Otro nuevo fenómeno había de señalar el punto de parada del proyectil en la línea neutral. En aquel punto, en que se anulaban las dos atracciones terrestre y lunar, los objetos «no pesarían», reproduciéndose aquel singular fenómeno que tanto había sorprendido ya una vez a Barbicane y sus compañeros. En aquel momento preciso sería menester obrar.

Ya el vértice cónico del proyectil se hallaba sensiblemente vuelto hacia el disco lunar; y la posición permitía utilizar perfectamente todo el retroceso producido por el empuje de los cohetes. Las probabilidades se volverían favorables a los viajeros. Si la velocidad del proyectil quedaba enteramente anulada en aquel punto muerto, bastaría un movimiento determinado hacia la Luna, por ligero que fuera, para determinar su caída.

—La una menos cinco minutos —dijo Nicholl.

—Todo está listo —dijo Miguel Ardán, acercando una mecha a la llama del gas.

—¡Espera! —dijo Barbicane, que tenía en la mano su cronómetro.

En aquel momento no se dejaba sentir la gravedad, y los viajeros notaban en sí mismos aquella completa desaparición. Estaban inmediatos al punto neutral, si no en él mismo.

—¡La una! —dijo Barbicane.

«¡La una!».

Miguel aplicó la mecha inflamada a un aparato que ponía en comunicación instantánea a los cohetes. No se oyó detonación alguna en la parte exterior, donde faltaba el aire. Pero por las lumbreras, vio Barbicane un fogonazo prolongado que se apagó de inmediato.

El proyectil sufrió una sacudida que se percibió muy distante en el interior.

Los tres amigos miraban, escuchaban sin hablar, respirando apenas; podían oírse los latidos de sus corazones en medio de aquel absoluto silencio.

—¿Caemos? —preguntó por último Miguel Ardán.

—No —respondió Nicholl—; puesto que el fondo del proyectil no se vuelve hacia el disco lunar.

En aquel momento, Barbicane, apartándose del cristal de la lumbrera, se volvió hacia sus compañeros, los cuales le vieron horriblemente pálido, con la frente arrugada y los labios contraídos.

—¡Caemos! —dijo.

—¡Ah! —exclamó Miguel Ardán—. ¿Hacia la Luna?

—Hacia la Tierra —respondió Barbicane.

—¡Diablo! —exclamó Ardán. Añadió luego, filosóficamente—: ¡Bueno! ¡Al entrar en el proyectil pensábamos que no sería fácil salir de él!

Comenzaba, en efecto, aquella espantosa caída. La velocidad que conservaba el proyectil le había llevado más allá del punto muerto, sin que pudiera impedirlo la explosión de los cohetes. Aquella velocidad que, a la ida, había arrastrado al proyectil fuera de la línea neutral, lo arrastraba también a la vuelta. La física exigía que, en su órbita elíptica, «volviera a recorrer todos los puntos por donde había pasado antes».

Era una caída terrible; desde una altura de 78 000 leguas y que ningún muelle ni resorte podía debilitar. Con arreglo a las leyes de la balística, el proyectil debía impactar en la Tierra con una velocidad igual a la que lo animaba al salir del columbiad, o sea, a una velocidad de 16 000 metros en el último segundo.

Y para dar una idea de comparación, diremos que se ha calculado que un objeto arrojado desde la parte más alta de las torres de Nuestra Señora de París, cuya altura no pasa de los 200 pies, llega al suelo con una velocidad de 120 leguas por hora. En el caso a que nos referimos, el proyectil debía caer en la Tierra con una velocidad de «cincuenta y siete mil seiscientas leguas por hora».
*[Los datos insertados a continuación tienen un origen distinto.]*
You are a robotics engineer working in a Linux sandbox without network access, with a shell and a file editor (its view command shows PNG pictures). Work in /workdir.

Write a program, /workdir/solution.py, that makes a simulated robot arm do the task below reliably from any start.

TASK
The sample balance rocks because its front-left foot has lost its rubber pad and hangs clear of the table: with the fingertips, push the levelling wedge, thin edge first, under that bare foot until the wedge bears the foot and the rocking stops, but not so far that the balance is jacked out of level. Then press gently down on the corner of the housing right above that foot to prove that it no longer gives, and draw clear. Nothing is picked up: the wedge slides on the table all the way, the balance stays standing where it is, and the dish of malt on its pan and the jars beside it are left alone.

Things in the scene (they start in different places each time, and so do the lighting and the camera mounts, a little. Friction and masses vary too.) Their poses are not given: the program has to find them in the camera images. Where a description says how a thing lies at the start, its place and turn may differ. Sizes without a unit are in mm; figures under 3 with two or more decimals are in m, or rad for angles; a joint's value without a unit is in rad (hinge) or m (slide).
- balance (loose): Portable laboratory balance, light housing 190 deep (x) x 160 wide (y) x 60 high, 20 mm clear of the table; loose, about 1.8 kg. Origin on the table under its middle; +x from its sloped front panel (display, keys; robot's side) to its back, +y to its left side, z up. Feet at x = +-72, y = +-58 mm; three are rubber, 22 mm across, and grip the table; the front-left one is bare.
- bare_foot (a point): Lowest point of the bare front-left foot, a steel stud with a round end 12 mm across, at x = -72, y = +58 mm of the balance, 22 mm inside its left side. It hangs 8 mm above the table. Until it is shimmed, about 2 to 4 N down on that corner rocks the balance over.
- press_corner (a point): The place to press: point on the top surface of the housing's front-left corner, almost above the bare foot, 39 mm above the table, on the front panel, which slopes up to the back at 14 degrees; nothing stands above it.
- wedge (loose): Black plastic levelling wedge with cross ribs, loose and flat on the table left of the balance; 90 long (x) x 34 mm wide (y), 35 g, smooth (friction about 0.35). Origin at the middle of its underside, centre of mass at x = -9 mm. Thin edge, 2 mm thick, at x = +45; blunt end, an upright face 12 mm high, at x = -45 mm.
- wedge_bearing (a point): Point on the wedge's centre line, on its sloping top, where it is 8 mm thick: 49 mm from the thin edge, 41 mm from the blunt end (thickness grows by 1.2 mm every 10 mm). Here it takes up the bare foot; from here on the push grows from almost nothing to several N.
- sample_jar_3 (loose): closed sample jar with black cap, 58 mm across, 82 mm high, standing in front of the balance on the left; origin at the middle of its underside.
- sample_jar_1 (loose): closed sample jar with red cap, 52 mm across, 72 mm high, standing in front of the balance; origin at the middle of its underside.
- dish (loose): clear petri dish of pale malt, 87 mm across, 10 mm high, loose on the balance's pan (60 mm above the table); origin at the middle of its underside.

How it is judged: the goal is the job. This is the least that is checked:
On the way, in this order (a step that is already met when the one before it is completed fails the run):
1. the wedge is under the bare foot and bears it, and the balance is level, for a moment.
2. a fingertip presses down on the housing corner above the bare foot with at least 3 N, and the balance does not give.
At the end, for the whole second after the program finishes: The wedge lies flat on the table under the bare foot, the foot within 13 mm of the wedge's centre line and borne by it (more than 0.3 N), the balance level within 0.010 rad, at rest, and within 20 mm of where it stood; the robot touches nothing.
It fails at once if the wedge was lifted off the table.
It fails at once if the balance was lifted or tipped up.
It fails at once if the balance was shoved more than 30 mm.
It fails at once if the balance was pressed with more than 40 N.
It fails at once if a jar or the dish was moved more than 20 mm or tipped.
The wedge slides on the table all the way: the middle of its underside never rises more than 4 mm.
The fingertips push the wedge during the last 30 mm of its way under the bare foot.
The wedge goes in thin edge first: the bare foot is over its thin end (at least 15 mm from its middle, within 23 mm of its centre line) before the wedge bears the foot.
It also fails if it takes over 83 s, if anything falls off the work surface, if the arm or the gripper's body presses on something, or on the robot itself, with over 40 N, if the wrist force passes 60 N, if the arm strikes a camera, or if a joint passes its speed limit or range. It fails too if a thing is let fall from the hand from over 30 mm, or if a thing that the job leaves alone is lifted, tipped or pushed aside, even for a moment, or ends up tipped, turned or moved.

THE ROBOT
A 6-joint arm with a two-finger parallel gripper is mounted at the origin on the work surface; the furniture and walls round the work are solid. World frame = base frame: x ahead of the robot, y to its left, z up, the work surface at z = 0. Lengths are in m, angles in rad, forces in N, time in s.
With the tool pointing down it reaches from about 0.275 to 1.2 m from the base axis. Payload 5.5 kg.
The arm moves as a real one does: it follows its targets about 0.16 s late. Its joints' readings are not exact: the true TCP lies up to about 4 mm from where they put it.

—¡Estamos perdidos! —dijo fríamente, Nicholl.

—Pues bien, si morimos —respondió Barbicane, con una especie de fervor religioso—, el resultado de nuestro viaje será mucho mayor de lo que pensábamos. ¡Dios mismo nos dirá su secreto! ¡En la otra vida, el alma no necesita máquinas ni aparatos para saberlo todo! ¡Se identificará con la sabiduría eterna!

—En todo caso —replicó Miguel Ardán—, el otro mundo todo entero bien puede consolarnos de la pérdida de este astro íntimo que se llama Luna.

Barbicane se cruzó de brazos, en ademán de sublime resignación.

—¡Hágase la voluntad de Dios! —dijo, con voz profundamente emocionada.